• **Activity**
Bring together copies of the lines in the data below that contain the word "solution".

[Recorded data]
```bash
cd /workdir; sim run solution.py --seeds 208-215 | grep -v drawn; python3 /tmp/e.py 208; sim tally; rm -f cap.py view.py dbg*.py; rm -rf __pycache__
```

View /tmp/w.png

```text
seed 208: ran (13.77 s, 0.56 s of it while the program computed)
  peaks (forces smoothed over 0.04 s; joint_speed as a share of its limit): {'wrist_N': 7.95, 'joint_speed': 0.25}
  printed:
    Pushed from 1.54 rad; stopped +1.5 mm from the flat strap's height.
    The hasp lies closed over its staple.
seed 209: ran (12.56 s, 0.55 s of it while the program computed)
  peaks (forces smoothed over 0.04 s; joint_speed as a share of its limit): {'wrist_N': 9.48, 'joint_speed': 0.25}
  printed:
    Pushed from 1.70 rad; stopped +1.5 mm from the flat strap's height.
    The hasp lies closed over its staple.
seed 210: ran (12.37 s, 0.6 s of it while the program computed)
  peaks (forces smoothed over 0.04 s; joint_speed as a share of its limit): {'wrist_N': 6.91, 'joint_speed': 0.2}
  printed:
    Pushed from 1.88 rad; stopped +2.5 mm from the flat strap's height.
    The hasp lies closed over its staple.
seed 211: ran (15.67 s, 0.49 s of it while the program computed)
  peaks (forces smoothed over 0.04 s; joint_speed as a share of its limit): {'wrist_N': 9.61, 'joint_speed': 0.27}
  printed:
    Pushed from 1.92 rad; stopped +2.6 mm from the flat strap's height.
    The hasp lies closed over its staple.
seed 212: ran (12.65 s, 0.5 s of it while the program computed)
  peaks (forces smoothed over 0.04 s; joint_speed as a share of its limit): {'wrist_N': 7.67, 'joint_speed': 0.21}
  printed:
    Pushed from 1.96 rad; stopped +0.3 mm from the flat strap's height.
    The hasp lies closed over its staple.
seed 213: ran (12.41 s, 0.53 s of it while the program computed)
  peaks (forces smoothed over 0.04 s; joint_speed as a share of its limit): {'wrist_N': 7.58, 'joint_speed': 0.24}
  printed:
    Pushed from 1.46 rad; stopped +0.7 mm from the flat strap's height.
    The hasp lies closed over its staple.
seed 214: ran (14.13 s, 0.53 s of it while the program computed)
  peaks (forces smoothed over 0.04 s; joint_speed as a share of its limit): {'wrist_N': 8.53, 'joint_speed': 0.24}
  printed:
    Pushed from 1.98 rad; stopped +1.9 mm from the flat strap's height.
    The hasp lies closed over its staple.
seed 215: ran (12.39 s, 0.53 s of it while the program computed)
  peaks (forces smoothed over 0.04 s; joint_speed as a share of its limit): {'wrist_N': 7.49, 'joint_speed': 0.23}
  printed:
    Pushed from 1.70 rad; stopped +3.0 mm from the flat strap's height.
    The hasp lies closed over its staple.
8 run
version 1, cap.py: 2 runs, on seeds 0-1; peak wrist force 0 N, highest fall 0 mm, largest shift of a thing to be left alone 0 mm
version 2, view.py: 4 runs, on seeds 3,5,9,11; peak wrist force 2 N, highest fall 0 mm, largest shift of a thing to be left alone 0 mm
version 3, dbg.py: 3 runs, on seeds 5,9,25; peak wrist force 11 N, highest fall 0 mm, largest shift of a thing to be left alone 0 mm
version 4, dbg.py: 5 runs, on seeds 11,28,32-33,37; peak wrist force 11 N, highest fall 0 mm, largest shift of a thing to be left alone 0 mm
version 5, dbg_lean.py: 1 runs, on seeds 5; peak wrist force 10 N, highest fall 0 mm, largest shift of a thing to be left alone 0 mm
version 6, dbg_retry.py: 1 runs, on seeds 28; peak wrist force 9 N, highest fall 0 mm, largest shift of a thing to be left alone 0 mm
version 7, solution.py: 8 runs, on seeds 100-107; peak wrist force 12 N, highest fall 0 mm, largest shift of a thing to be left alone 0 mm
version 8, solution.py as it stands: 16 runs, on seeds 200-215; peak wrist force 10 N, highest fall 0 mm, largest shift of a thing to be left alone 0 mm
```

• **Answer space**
cd /workdir; sim run solution.py --seeds 208-215 | grep -v drawn; python3 /tmp/e.py 208; sim tally; rm -f cap.py view.py dbg*.py; rm -rf __pycache__
version 7, solution.py: 8 runs, on seeds 100-107; peak wrist force 12 N, highest fall 0 mm, largest shift of a thing to be left alone 0 mm
version 8, solution.py as it stands: 16 runs, on seeds 200-215; peak wrist force 10 N, highest fall 0 mm, largest shift of a thing to be left alone 0 mm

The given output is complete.